Desi Anwar: Segera Berimigrasi ke Digital!

“Zaman orde baru media-media masih disensor oleh Menteri Penerangan dan saat itu tidak ada pers yang sifatnya bebas. Siaran berita di Indonesia hanya semacam informasi kegiatan-kegiatan yang dilakukan pemerintah. Sedangkan yang sifatnya konflik dan masalah, itu adanya di program Dunia Dalam Berita,” katanya.

Pada awal tahun 1990-an, barulah lahir TV swasta pertama, yaitu RCTI yang menayangkan iklan untuk pertama kalinya di Indonesia dan ketika tidak ada namanya redaksi. RCTI didirikan ketika itu dengan tujuan bukan untuk memberikan informasi atau menciptakan iklim keterbukaan, tapi semata-mata untuk kepentingan bisnis.

“RCTI ketika itu tidak ada redaksi. Saya membuat namanya program Seputar Jakarta yang menayangkan kejadian seputar Jakarta. Ketika itu, kita tidak boleh menggunakan kata berita, karena berita hanya boleh disiarkan TVRI. Ini seolah-olah majalah yang sifatnya human interes yang isisnya tentang kehidupan sehari-hari di Jakarta,” ujarnya.

Setelah RCTI, barulah lahir berbagai televisi swasta lainnya seperti TPI, SCTV, Lativi, Indosiar dan lainnya, sehingga masyarakat Indonesia mulai dimanjakan oleh informasi dari televisi, dan bukan lagi dari majalah atau koran.

Bahkan ketika program Seputar Indonesia sangat populer, Seputar Indonesia menjadi siara berita sebenarnya yang akhirnya ditiru oleh TVRI, meskipun ketika itu kata berita belum bisa digunakan. Padahal secara informal, program-program Seputar Indonesia adalah program berita, tapi secara formal itu bukan program berita.

Menjelang krisis moneter, masyarakat Indonesia pun semakin haus terhadap informasi dan berita. Masing-masing televisi swasta pun mulai berkompetisi untuk mendapatkan share dan rating tertinggi, karena semakin tinggi ratingnya, maka semakin mahal harga tayang iklannya.

Kemudian ketika krisis moneter masuk ke Indonesia pada tahun 1997 dan reformasi bulan Mei 1998, sebenarnya semua ini sangat dipengaruhi dengan perjalanan televisi di Indonesia, sehingga membuat Indonesia menjadi negara yang sangat demokratis.

Hal itu bisa terjadi, karena masyarakat sudah terbiasa dengan berita, sehingga upaya untuk melarang pemberitaan seperti penembakan mahasiswa, penjarahan yang akhirnya bermuara pada reformasi dan unjuk rasa terus menerus dilakukan, membuat orde baru terpaksa berakhir, dan Presiden Soeharto mundur dari jabatannya juga disiarkan di seluruh televisi.

“Pada sekejap mata, reformasi di Indonesia kran demokrasi pun dibuka.

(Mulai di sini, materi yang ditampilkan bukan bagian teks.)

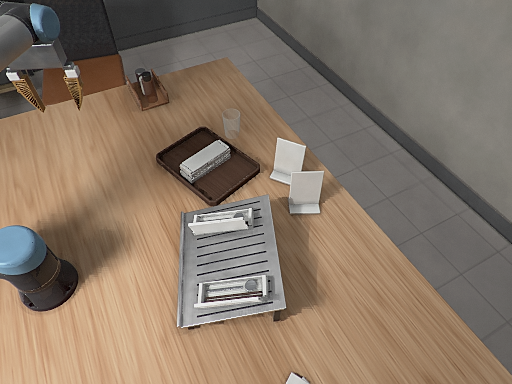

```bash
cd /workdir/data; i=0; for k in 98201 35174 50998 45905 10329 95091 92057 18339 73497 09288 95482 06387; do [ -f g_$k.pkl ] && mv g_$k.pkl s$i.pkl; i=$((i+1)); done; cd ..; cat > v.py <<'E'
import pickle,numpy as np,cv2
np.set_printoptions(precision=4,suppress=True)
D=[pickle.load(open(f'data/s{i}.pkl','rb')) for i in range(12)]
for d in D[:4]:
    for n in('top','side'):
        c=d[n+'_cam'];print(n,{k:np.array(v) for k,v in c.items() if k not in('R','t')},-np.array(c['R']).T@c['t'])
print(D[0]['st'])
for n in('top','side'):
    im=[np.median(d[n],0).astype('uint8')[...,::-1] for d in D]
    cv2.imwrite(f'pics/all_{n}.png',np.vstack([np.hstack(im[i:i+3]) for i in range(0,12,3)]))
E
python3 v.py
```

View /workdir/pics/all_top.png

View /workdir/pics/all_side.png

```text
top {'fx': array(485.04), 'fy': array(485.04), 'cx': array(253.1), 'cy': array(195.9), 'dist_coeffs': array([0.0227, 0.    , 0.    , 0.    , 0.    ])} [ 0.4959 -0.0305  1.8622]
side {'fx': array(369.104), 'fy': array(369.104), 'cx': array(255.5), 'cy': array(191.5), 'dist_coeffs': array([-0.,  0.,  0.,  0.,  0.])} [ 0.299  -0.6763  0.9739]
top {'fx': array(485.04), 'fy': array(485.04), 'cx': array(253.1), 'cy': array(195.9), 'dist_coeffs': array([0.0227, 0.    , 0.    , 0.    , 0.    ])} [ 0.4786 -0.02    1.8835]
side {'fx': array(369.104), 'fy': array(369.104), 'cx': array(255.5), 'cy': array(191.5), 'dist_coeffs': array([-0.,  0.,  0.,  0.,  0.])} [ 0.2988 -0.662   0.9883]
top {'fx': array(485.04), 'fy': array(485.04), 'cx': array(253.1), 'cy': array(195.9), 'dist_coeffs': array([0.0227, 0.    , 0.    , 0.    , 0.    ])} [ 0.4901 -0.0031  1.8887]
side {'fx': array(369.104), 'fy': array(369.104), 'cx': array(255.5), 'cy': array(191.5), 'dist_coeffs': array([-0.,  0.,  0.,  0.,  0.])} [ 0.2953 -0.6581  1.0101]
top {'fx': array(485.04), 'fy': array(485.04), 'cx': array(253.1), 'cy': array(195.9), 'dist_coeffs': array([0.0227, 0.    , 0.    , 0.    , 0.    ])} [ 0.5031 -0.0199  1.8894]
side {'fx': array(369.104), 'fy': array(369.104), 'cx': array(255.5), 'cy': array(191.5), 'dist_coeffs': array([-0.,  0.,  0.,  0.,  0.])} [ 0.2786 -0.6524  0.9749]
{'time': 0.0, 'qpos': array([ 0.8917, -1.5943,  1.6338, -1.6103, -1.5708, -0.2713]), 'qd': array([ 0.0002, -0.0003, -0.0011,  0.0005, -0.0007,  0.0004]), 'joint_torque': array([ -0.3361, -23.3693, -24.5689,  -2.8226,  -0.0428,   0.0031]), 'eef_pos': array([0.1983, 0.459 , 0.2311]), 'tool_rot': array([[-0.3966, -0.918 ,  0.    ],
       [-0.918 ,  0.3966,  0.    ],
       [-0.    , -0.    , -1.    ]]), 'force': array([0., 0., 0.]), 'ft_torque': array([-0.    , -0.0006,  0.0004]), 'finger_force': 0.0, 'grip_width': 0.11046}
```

Dengan demokrasi ini, pers berbas-bebas sebebasnya, dan di sinilah dimulai perjalanan pers yang terbuka dan demokratis di Indonesia. Kebebasan berkespresi dan kebebasan bersuara,” ujarnya.

Dengan adanya demokrasi, masyarakat Indonesia haus terhadap politik, karena politik di zaman era orde baru tidak ada, hanya satu partai yang berkuasa, yaitu Golkar. Sedangkan partai lain hanya sebagai penggembira. Awal demokrasi, semua orang pun ingin berpolitik, semua orang ingin mendapatkan informasi berita.

Kemudian, lahirlah Metro TV, yaitu TV berita pertama. TV ini dibangun untuk merespons keinginan masyarakat terhadap hal-hal yang sifatnya berita dan kebanyakan berita itu sifatnya politik. Bahkan lebih dari 70 persen, programnya berita.